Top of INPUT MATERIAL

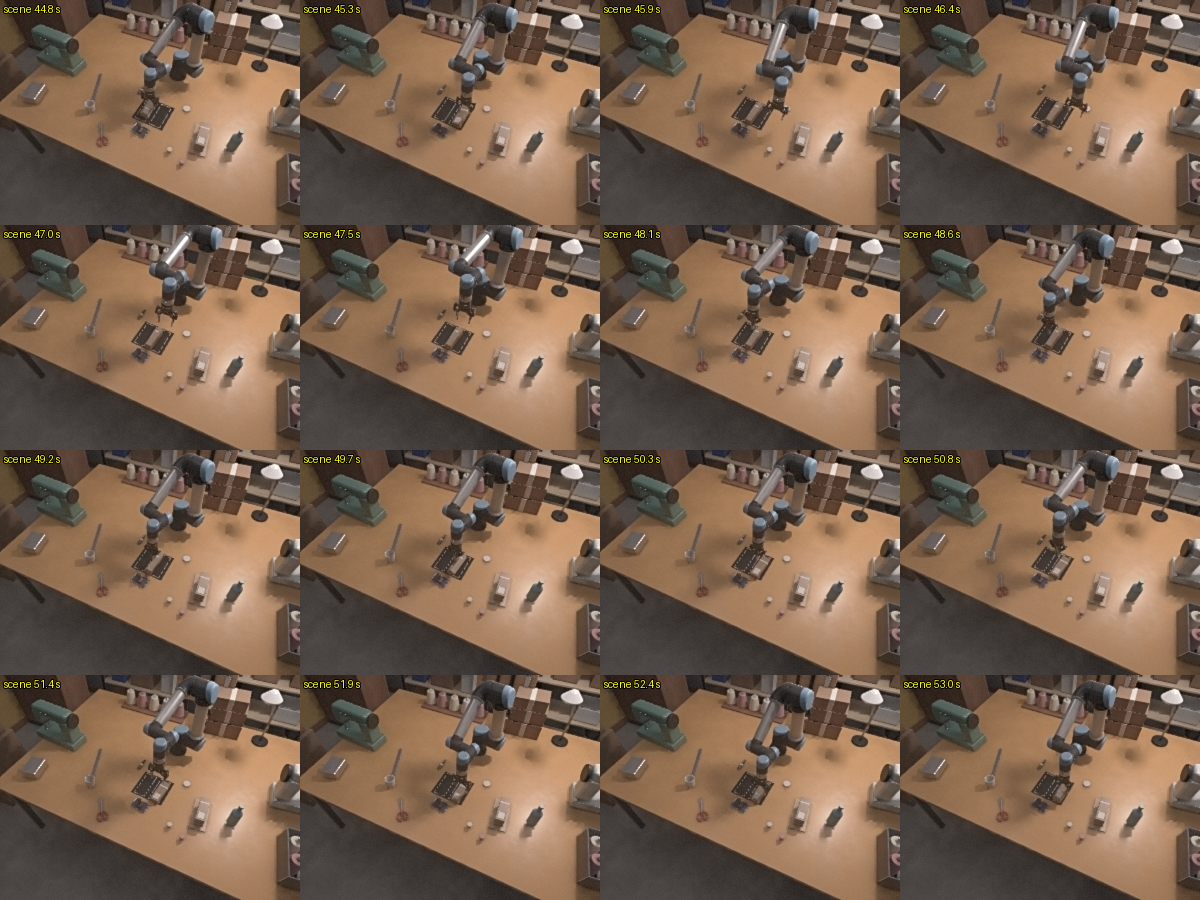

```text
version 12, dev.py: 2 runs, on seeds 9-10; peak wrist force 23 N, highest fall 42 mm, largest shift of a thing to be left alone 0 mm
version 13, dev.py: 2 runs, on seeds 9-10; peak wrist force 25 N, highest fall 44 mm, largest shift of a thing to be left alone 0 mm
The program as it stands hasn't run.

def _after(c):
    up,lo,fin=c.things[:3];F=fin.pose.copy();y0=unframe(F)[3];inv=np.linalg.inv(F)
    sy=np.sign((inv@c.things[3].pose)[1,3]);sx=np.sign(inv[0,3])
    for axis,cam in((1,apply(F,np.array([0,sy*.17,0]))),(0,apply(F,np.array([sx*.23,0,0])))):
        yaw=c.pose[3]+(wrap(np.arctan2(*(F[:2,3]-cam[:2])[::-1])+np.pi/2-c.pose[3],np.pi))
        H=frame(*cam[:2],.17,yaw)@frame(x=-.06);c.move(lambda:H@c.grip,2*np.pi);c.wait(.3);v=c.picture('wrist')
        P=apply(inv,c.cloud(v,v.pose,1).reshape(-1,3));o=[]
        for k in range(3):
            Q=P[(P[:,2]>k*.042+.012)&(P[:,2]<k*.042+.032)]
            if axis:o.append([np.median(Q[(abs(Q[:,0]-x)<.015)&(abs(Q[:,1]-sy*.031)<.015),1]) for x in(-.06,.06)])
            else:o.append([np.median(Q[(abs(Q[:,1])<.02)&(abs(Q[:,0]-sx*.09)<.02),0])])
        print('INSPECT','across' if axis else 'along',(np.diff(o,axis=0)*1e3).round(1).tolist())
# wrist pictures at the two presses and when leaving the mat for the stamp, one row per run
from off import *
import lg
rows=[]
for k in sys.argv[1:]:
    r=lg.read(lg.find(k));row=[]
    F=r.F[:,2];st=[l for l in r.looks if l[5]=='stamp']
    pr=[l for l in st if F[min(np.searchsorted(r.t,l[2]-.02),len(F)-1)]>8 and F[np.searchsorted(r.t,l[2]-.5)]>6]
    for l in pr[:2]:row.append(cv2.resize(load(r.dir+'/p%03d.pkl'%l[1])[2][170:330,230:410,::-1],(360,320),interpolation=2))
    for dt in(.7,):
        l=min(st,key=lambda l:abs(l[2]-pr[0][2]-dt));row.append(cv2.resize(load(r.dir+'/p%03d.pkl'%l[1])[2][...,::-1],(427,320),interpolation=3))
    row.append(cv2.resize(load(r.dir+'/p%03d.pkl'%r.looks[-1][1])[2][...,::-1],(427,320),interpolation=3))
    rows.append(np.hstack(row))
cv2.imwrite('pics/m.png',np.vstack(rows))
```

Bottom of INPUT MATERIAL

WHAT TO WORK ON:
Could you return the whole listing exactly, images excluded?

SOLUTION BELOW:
```text
version 12, dev.py: 2 runs, on seeds 9-10; peak wrist force 23 N, highest fall 42 mm, largest shift of a thing to be left alone 0 mm
version 13, dev.py: 2 runs, on seeds 9-10; peak wrist force 25 N, highest fall 44 mm, largest shift of a thing to be left alone 0 mm
The program as it stands hasn't run.

def _after(c):
    up,lo,fin=c.things[:3];F=fin.pose.copy();y0=unframe(F)[3];inv=np.linalg.inv(F)
    sy=np.sign((inv@c.things[3].pose)[1,3]);sx=np.sign(inv[0,3])
    for axis,cam in((1,apply(F,np.array([0,sy*.17,0]))),(0,apply(F,np.array([sx*.23,0,0])))):
        yaw=c.pose[3]+(wrap(np.arctan2(*(F[:2,3]-cam[:2])[::-1])+np.pi/2-c.pose[3],np.pi))
        H=frame(*cam[:2],.17,yaw)@frame(x=-.06);c.move(lambda:H@c.grip,2*np.pi);c.wait(.3);v=c.picture('wrist')
        P=apply(inv,c.cloud(v,v.pose,1).reshape(-1,3));o=[]
        for k in range(3):
            Q=P[(P[:,2]>k*.042+.012)&(P[:,2]<k*.042+.032)]
            if axis:o.append([np.median(Q[(abs(Q[:,0]-x)<.015)&(abs(Q[:,1]-sy*.031)<.015),1]) for x in(-.06,.06)])
            else:o.append([np.median(Q[(abs(Q[:,1])<.02)&(abs(Q[:,0]-sx*.09)<.02),0])])
        print('INSPECT','across' if axis else 'along',(np.diff(o,axis=0)*1e3).round(1).tolist())
# wrist pictures at the two presses and when leaving the mat for the stamp, one row per run
from off import *
import lg
rows=[]
for k in sys.argv[1:]:
    r=lg.read(lg.find(k));row=[]
    F=r.F[:,2];st=[l for l in r.looks if l[5]=='stamp']
    pr=[l for l in st if F[min(np.searchsorted(r.t,l[2]-.02),len(F)-1)]>8 and F[np.searchsorted(r.t,l[2]-.5)]>6]
    for l in pr[:2]:row.append(cv2.resize(load(r.dir+'/p%03d.pkl'%l[1])[2][170:330,230:410,::-1],(360,320),interpolation=2))
    for dt in(.7,):
        l=min(st,key=lambda l:abs(l[2]-pr[0][2]-dt));row.append(cv2.resize(load(r.dir+'/p%03d.pkl'%l[1])[2][...,::-1],(427,320),interpolation=3))
    row.append(cv2.resize(load(r.dir+'/p%03d.pkl'%r.looks[-1][1])[2][...,::-1],(427,320),interpolation=3))
    rows.append(np.hstack(row))
cv2.imwrite('pics/m.png',np.vstack(rows))
```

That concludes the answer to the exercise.